Risk and Causes of Alzheimer’s Disease
Factors that Contribute to the Risk of Alzheimer’s Disease
Below are some of the factors identified that may contribute to Alzheimer’s disease:
Age is the greatest risk factor for the development of Alzheimer’s disease.
Women have a higher risk of developing Alzheimer’s
Women have a higher risk of developing Alzheimer’s disease, especially those above 85.
Men have been identified to have a less positive survival prognosis (a forecasting of the outcome of a disease) than women.
A person’s risk of developing Alzheimer’s is increased for those with a close relative diagnosed with Alzheimer’s. However, this does not mean that Alzheimer’s is inevitable.
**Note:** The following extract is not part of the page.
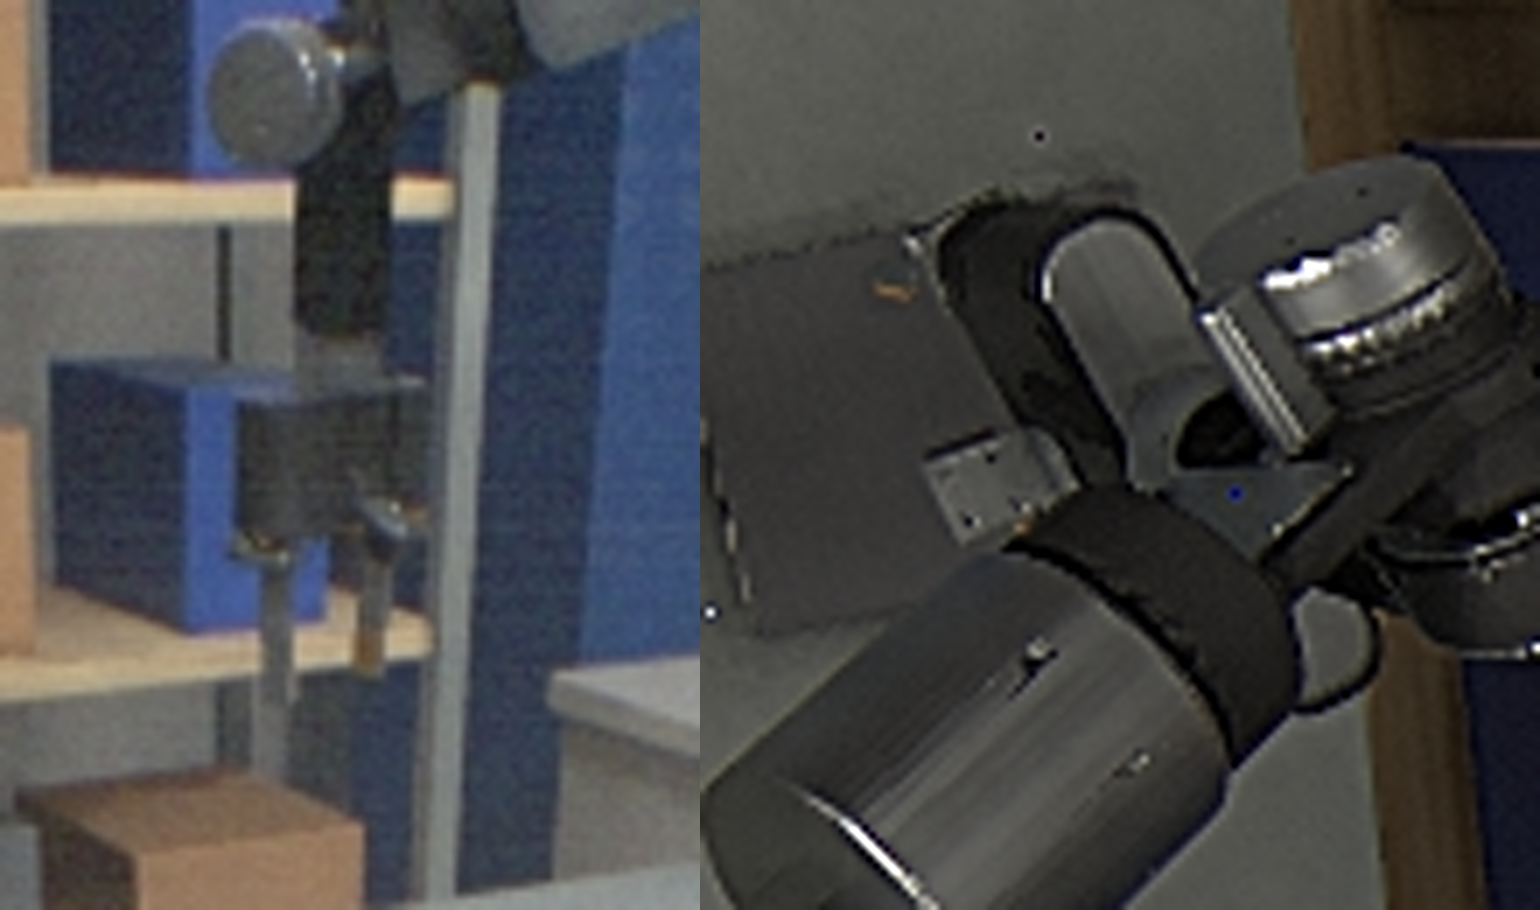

Two categories of genes are responsible for the increase of risk in developing the disease – Risk genes and Deterministic genes.
1. Risk genes:
- These genes increase the likelihood of developing the disease, but this is not a deterministic factor.
- The risk gene with the strongest influence is known as Apolipoprotein E (APOE). This gene encodes a multifunctional protein with significant roles in lipid metabolism and neurobiology.
- Scientists estimated that APOEϵ4 may be a contributing factor in 20 to 25% of all the Alzheimer’s cases.
- Those who have inherited APOEϵ4 from one parent would have an increased risk of developing Alzheimer’s disease.
- Increasing number of APOEϵ4 alleles increases the risk of Alzheimer’s disease from 20% to 90% and decreases the mean age of onset from 84 to 68 years in families afflicted with late-onset Alzheimer’s disease. In these families, homozygosity for APOEϵ4 alleles is basically sufficient to cause Alzheimer’s disease by age of 80 (Corder EH et al., 1993).
2. Deterministic genes:
- These genes directly cause the development of this disease.
- Inheriting the mutation in these genes would guarantee the development of this disease.
- Mutations in genes such as those encoding amyloid precursor protein (APP), presenilin 1 and presenilin 2, are responsible for early-onset familial AD.
There is growing evidences that heart health is connected to brain health. Our brain depends on sufficient supply of oxygen and nutrients supplied through a dense network of blood vessels for normal functioning. Every heartbeat pumps about 20% to 25% of our blood to the head, where brain cells utilise at least 20% of the food and oxygen in the blood. The risk of developing Alzheimer’s disease appears to be increased by many conditions that damage the heart or the blood vessels such as high blood pressure, heart disease, stroke, diabetes and high cholesterol.
High blood cholesterol is an initial factor for the development of amyloid plaques by increasing cleavage of amyloid precursor protein (APP) and cholesterol has been shown to be associated with Alzheimer’s disease in later lifetime (Kivipelto et al., 2001). This suggests that reducing cholesterol levels in the body might be a practical way to reduce the risk of Alzheimer’s disease.
Head trauma. Serious head injury may increase the risk of developing Alzheimer’s disease. Studies have shown that plaques and tangles are more likely to cause Alzheimer’s symptoms if strokes or damage to the brain’s blood vessels are also present.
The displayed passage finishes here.